Based upon the above analysis, project documents may need to be amended to permit the return of capital prior to I-829 petition adjudication since until now, most offering documents have provided as a condition to return of capital to an investor that the I-829 final adjudication be determined in order to avoid a USCIS denial. Partnership or operating agreements will need to be reviewed to determine whether the general partner/manager has the authority to amend the corporate agreement without investor consent in order to obtain the desired result based upon the Policy Guidelines. It is possible that the document permits the return of capital in accordance with USCIS guidelines without the requirement of I-829 adjudication, in which event no amendment would be required.
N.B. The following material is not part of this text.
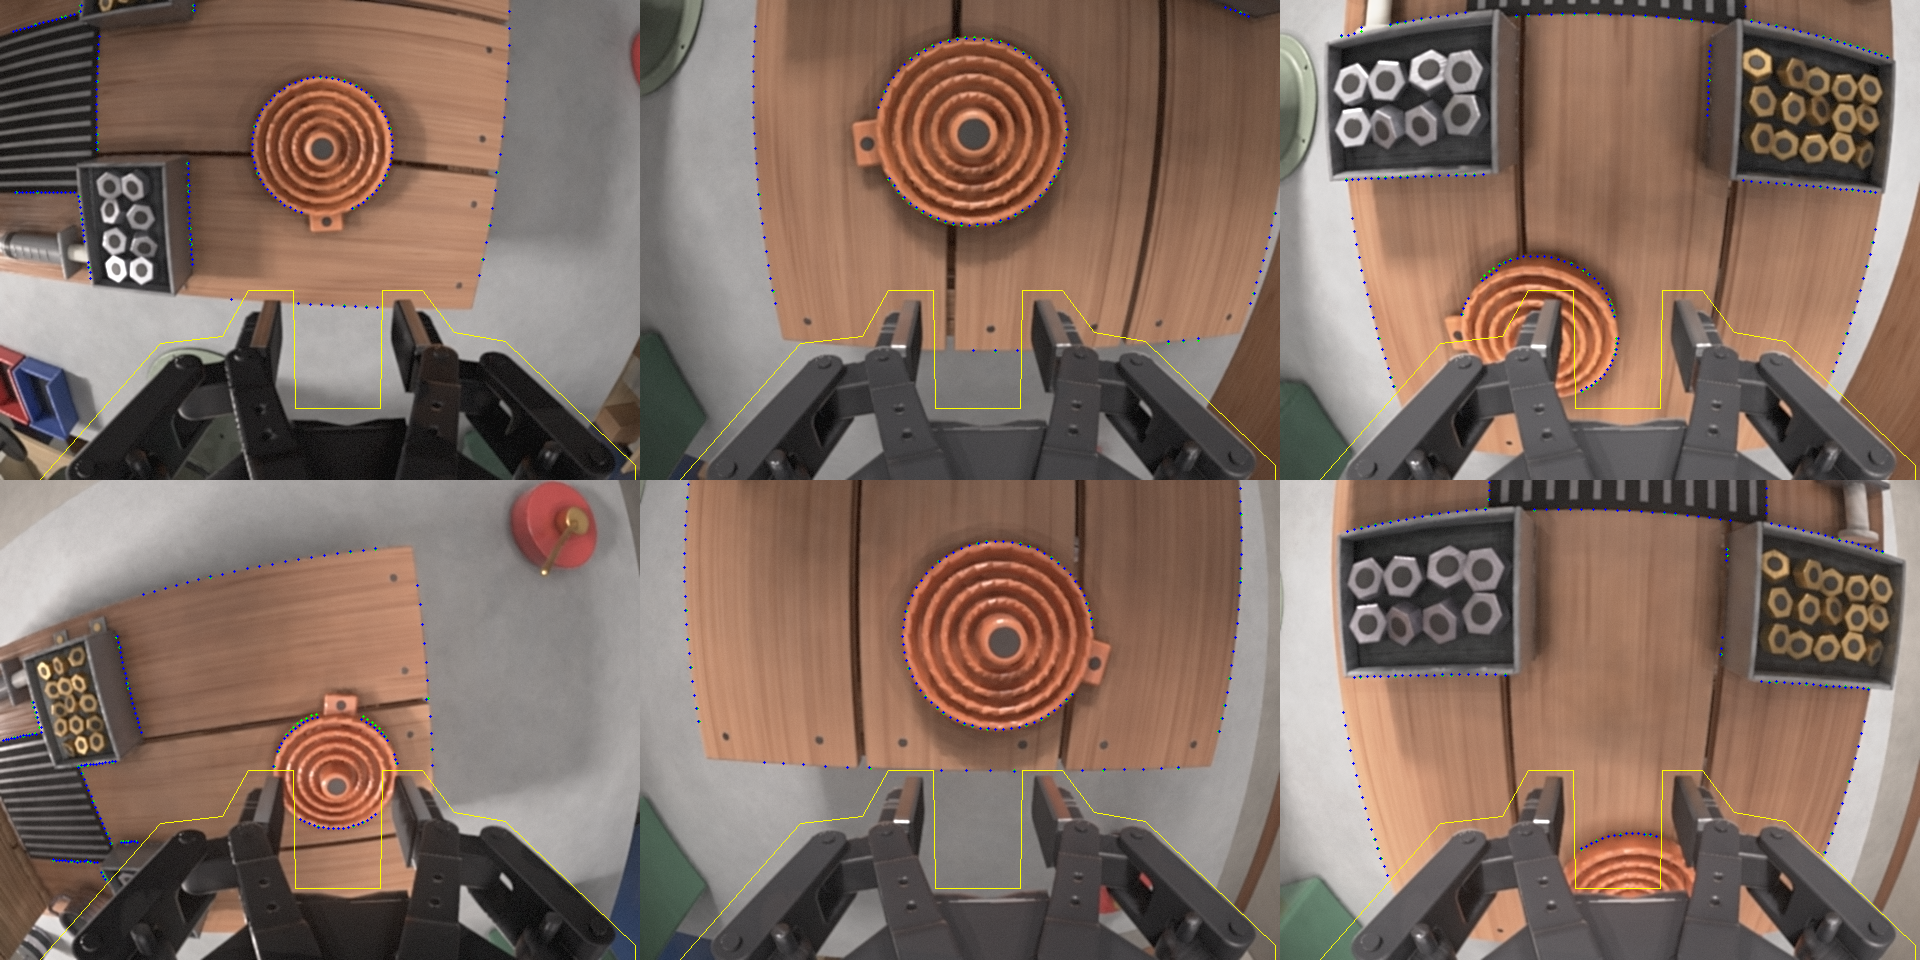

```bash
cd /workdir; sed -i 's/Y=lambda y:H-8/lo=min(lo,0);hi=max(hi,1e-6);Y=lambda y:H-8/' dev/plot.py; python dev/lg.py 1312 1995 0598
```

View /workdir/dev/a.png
As noted by other distinguished authorities, the Policy Guidelines create total confusion when it comes to sustaining the “at risk” requirement prior to the Post Conditional Residency Period. This includes:

  • 1. The concept of redeployment “related to engagement in commerce,” which in and of itself makes no sense. Is the making of a loan “engagement” in commerce? Is the acquisition of debt instruments such as bonds or the investment in a REIT engagement in commerce?
  • 2. The requirement that the redeployment must be “consistent with the scope of the NCE’s ongoing business.” Does this definition depend upon what business is authorized under the applicable corporate document? Can the corporate document be amended to include an expanded business model?
  • 3. The requirement of “similar loans” in a loan model. Is that a requirement or just a suggestion? What does that mean? Practically the only similar loan to an initial development loan would be one that involves redeployment in another development transaction. But, why should investors be exposed to a second risk of project completion after the jobs have been created by the initial investment? This makes no sense.
  • 4. Redeployment must occur “with a commercially reasonable time.” What does this mean? The time frame for non-Chinese vs. Chinese investors is totally different as noted above. Can there be different standards of reasonableness for these two classes of investors? It is noteworthy how long it currently takes to undertake the diligence, the loan closing (if a loan model) and the initial deployment of funds in another project. Surely USCIS does not intend to increase the risk to investors by requiring a rapid redeployment of funds into a new project that has not otherwise been properly settled and documented.
  • 5. Redeployment “must be adequately described in the I-526 record.” Again, if the corporate documents provide for the authority to redeploy in “at risk” activities that meet USCIS guidelines, then is this requirement otherwise satisfied? One assumes that the corporate document is part of the I-526 record. 

All of the above requirements not only create confusion from an immigration standpoint, but also create significant securities law and corporate implications with respect to advance disclosures and the provision for corporate flexibility. Offering documents will now need to be amended to take into account all of the above possibilities in addressing the ambiguities of the Policy Guidelines. It would appear as though the redeployment of NCE funds in marketable securities would not qualify under the Policy Guidelines since same would not be deemed “an actual commercial activity which involves the exchange of goods and services.” But a loan, which is a commercial activity, has nothing to do with the exchange of goods and services. The USCIS mentions as an example loans into more residential projects or “new municipal bond issuances, such as an infrastructure spending.” Does that imply that jobs have to be created? What is a similar activity? Does the asset class need to remain the same?

I pose that USCIS has created unintended consequences in establishing the above guidelines, which will hopefully be clarified and corrected based upon valid industry wide responses. But who knows how long this will take to correct? In the meantime, professionals will need to navigate the process by taking into account all of the above issues.